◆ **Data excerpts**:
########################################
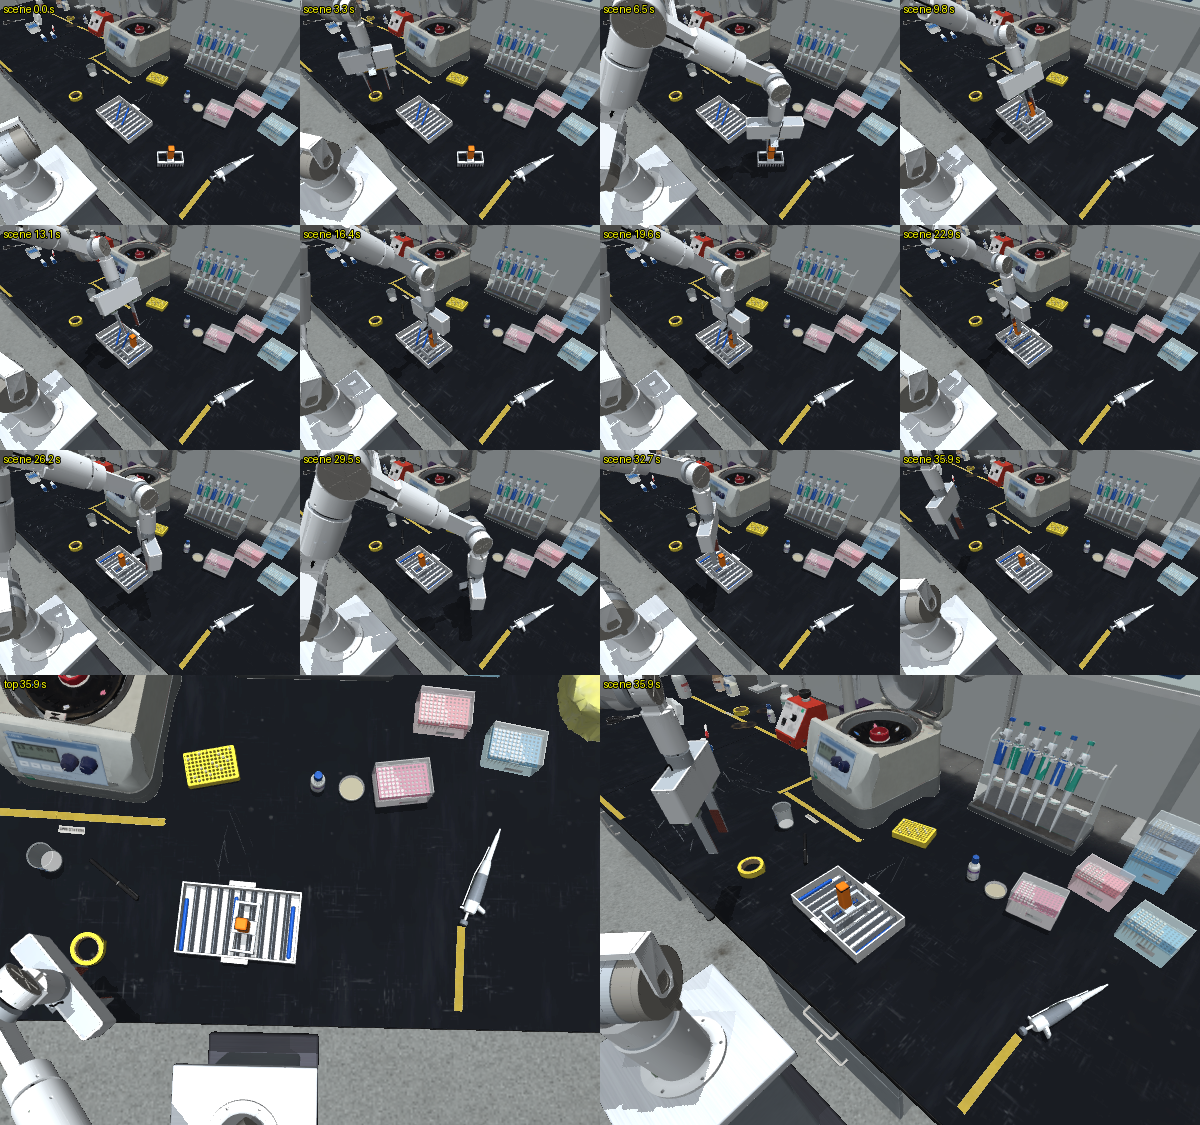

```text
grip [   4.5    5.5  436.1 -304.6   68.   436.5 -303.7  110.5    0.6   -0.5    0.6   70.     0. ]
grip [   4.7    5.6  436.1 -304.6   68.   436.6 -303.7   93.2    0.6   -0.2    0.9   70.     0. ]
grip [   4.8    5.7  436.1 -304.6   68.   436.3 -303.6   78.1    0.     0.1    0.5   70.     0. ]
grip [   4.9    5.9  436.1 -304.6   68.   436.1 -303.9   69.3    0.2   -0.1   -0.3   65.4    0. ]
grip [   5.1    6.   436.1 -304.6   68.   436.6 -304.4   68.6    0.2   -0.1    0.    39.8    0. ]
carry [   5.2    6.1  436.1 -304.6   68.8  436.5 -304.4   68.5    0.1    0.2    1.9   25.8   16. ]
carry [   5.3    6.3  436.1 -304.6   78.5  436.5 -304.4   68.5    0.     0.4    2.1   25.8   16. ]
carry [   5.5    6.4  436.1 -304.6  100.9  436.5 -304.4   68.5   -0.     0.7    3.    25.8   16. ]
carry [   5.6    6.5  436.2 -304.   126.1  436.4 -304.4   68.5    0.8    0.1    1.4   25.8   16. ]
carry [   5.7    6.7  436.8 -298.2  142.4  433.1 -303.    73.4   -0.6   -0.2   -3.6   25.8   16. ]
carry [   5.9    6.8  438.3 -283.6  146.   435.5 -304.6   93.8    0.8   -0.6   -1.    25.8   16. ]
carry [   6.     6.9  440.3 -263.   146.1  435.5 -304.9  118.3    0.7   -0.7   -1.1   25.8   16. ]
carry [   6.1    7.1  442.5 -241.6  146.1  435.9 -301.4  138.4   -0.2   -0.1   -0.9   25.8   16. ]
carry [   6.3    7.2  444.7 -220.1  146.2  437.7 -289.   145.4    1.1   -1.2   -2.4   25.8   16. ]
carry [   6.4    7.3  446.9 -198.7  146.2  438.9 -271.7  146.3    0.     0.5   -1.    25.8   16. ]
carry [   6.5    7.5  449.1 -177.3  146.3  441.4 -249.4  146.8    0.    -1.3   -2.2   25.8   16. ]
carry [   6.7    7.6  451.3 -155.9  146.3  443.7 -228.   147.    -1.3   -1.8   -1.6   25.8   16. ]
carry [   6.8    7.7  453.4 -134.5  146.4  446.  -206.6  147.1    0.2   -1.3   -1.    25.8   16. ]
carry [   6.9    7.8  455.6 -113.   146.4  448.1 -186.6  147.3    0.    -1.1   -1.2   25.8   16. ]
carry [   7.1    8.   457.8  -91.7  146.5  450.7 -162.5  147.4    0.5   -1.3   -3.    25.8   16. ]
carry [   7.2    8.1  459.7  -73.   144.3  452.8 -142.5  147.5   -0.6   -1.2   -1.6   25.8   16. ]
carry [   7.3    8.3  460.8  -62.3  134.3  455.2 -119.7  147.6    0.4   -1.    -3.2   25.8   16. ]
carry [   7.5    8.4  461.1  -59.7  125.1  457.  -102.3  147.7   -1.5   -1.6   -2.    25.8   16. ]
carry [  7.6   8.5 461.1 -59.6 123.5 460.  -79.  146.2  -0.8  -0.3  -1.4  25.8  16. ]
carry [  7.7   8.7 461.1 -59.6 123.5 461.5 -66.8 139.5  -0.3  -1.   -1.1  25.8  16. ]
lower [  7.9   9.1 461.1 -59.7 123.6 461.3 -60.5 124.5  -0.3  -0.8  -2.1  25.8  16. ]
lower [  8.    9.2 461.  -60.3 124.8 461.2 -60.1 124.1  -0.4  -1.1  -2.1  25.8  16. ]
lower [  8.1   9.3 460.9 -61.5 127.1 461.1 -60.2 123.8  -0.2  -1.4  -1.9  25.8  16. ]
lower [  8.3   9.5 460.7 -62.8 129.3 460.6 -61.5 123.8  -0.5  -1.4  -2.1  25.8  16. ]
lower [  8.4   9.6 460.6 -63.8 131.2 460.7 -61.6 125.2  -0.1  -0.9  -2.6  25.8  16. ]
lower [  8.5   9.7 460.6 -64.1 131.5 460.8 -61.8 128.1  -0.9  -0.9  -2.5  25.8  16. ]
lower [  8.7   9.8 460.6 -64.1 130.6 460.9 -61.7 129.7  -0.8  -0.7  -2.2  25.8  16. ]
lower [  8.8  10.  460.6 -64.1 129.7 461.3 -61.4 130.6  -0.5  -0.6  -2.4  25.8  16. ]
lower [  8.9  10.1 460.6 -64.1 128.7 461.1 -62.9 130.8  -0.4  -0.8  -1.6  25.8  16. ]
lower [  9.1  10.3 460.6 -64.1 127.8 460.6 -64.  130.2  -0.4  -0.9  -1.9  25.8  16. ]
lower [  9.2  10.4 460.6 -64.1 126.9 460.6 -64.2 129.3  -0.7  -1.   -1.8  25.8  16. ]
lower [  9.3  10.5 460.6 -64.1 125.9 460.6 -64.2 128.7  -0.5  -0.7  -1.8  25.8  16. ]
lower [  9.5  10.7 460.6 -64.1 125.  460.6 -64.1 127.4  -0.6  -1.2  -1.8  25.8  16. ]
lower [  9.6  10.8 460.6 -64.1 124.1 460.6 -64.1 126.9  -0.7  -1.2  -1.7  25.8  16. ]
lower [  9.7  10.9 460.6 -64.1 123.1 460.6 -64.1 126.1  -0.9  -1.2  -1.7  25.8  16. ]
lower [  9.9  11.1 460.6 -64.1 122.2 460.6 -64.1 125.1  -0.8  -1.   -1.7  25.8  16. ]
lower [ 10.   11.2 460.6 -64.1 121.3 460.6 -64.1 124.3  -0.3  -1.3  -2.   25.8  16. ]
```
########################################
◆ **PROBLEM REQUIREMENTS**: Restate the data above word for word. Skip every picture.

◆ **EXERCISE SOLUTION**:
```text
grip [   4.5    5.5  436.1 -304.6   68.   436.5 -303.7  110.5    0.6   -0.5    0.6   70.     0. ]
grip [   4.7    5.6  436.1 -304.6   68.   436.6 -303.7   93.2    0.6   -0.2    0.9   70.     0. ]
grip [   4.8    5.7  436.1 -304.6   68.   436.3 -303.6   78.1    0.     0.1    0.5   70.     0. ]
grip [   4.9    5.9  436.1 -304.6   68.   436.1 -303.9   69.3    0.2   -0.1   -0.3   65.4    0. ]
grip [   5.1    6.   436.1 -304.6   68.   436.6 -304.4   68.6    0.2   -0.1    0.    39.8    0. ]
carry [   5.2    6.1  436.1 -304.6   68.8  436.5 -304.4   68.5    0.1    0.2    1.9   25.8   16. ]
carry [   5.3    6.3  436.1 -304.6   78.5  436.5 -304.4   68.5    0.     0.4    2.1   25.8   16. ]
carry [   5.5    6.4  436.1 -304.6  100.9  436.5 -304.4   68.5   -0.     0.7    3.    25.8   16. ]
carry [   5.6    6.5  436.2 -304.   126.1  436.4 -304.4   68.5    0.8    0.1    1.4   25.8   16. ]
carry [   5.7    6.7  436.8 -298.2  142.4  433.1 -303.    73.4   -0.6   -0.2   -3.6   25.8   16. ]
carry [   5.9    6.8  438.3 -283.6  146.   435.5 -304.6   93.8    0.8   -0.6   -1.    25.8   16. ]
carry [   6.     6.9  440.3 -263.   146.1  435.5 -304.9  118.3    0.7   -0.7   -1.1   25.8   16. ]
carry [   6.1    7.1  442.5 -241.6  146.1  435.9 -301.4  138.4   -0.2   -0.1   -0.9   25.8   16. ]
carry [   6.3    7.2  444.7 -220.1  146.2  437.7 -289.   145.4    1.1   -1.2   -2.4   25.8   16. ]
carry [   6.4    7.3  446.9 -198.7  146.2  438.9 -271.7  146.3    0.     0.5   -1.    25.8   16. ]
carry [   6.5    7.5  449.1 -177.3  146.3  441.4 -249.4  146.8    0.    -1.3   -2.2   25.8   16. ]
carry [   6.7    7.6  451.3 -155.9  146.3  443.7 -228.   147.    -1.3   -1.8   -1.6   25.8   16. ]
carry [   6.8    7.7  453.4 -134.5  146.4  446.  -206.6  147.1    0.2   -1.3   -1.    25.8   16. ]
carry [   6.9    7.8  455.6 -113.   146.4  448.1 -186.6  147.3    0.    -1.1   -1.2   25.8   16. ]
carry [   7.1    8.   457.8  -91.7  146.5  450.7 -162.5  147.4    0.5   -1.3   -3.    25.8   16. ]
carry [   7.2    8.1  459.7  -73.   144.3  452.8 -142.5  147.5   -0.6   -1.2   -1.6   25.8   16. ]
carry [   7.3    8.3  460.8  -62.3  134.3  455.2 -119.7  147.6    0.4   -1.    -3.2   25.8   16. ]
carry [   7.5    8.4  461.1  -59.7  125.1  457.  -102.3  147.7   -1.5   -1.6   -2.    25.8   16. ]
carry [  7.6   8.5 461.1 -59.6 123.5 460.  -79.  146.2  -0.8  -0.3  -1.4  25.8  16. ]
carry [  7.7   8.7 461.1 -59.6 123.5 461.5 -66.8 139.5  -0.3  -1.   -1.1  25.8  16. ]
lower [  7.9   9.1 461.1 -59.7 123.6 461.3 -60.5 124.5  -0.3  -0.8  -2.1  25.8  16. ]
lower [  8.    9.2 461.  -60.3 124.8 461.2 -60.1 124.1  -0.4  -1.1  -2.1  25.8  16. ]
lower [  8.1   9.3 460.9 -61.5 127.1 461.1 -60.2 123.8  -0.2  -1.4  -1.9  25.8  16. ]
lower [  8.3   9.5 460.7 -62.8 129.3 460.6 -61.5 123.8  -0.5  -1.4  -2.1  25.8  16. ]
lower [  8.4   9.6 460.6 -63.8 131.2 460.7 -61.6 125.2  -0.1  -0.9  -2.6  25.8  16. ]
lower [  8.5   9.7 460.6 -64.1 131.5 460.8 -61.8 128.1  -0.9  -0.9  -2.5  25.8  16. ]
lower [  8.7   9.8 460.6 -64.1 130.6 460.9 -61.7 129.7  -0.8  -0.7  -2.2  25.8  16. ]
lower [  8.8  10.  460.6 -64.1 129.7 461.3 -61.4 130.6  -0.5  -0.6  -2.4  25.8  16. ]
lower [  8.9  10.1 460.6 -64.1 128.7 461.1 -62.9 130.8  -0.4  -0.8  -1.6  25.8  16. ]
lower [  9.1  10.3 460.6 -64.1 127.8 460.6 -64.  130.2  -0.4  -0.9  -1.9  25.8  16. ]
lower [  9.2  10.4 460.6 -64.1 126.9 460.6 -64.2 129.3  -0.7  -1.   -1.8  25.8  16. ]
lower [  9.3  10.5 460.6 -64.1 125.9 460.6 -64.2 128.7  -0.5  -0.7  -1.8  25.8  16. ]
lower [  9.5  10.7 460.6 -64.1 125.  460.6 -64.1 127.4  -0.6  -1.2  -1.8  25.8  16. ]
lower [  9.6  10.8 460.6 -64.1 124.1 460.6 -64.1 126.9  -0.7  -1.2  -1.7  25.8  16. ]
lower [  9.7  10.9 460.6 -64.1 123.1 460.6 -64.1 126.1  -0.9  -1.2  -1.7  25.8  16. ]
lower [  9.9  11.1 460.6 -64.1 122.2 460.6 -64.1 125.1  -0.8  -1.   -1.7  25.8  16. ]
lower [ 10.   11.2 460.6 -64.1 121.3 460.6 -64.1 124.3  -0.3  -1.3  -2.   25.8  16. ]
```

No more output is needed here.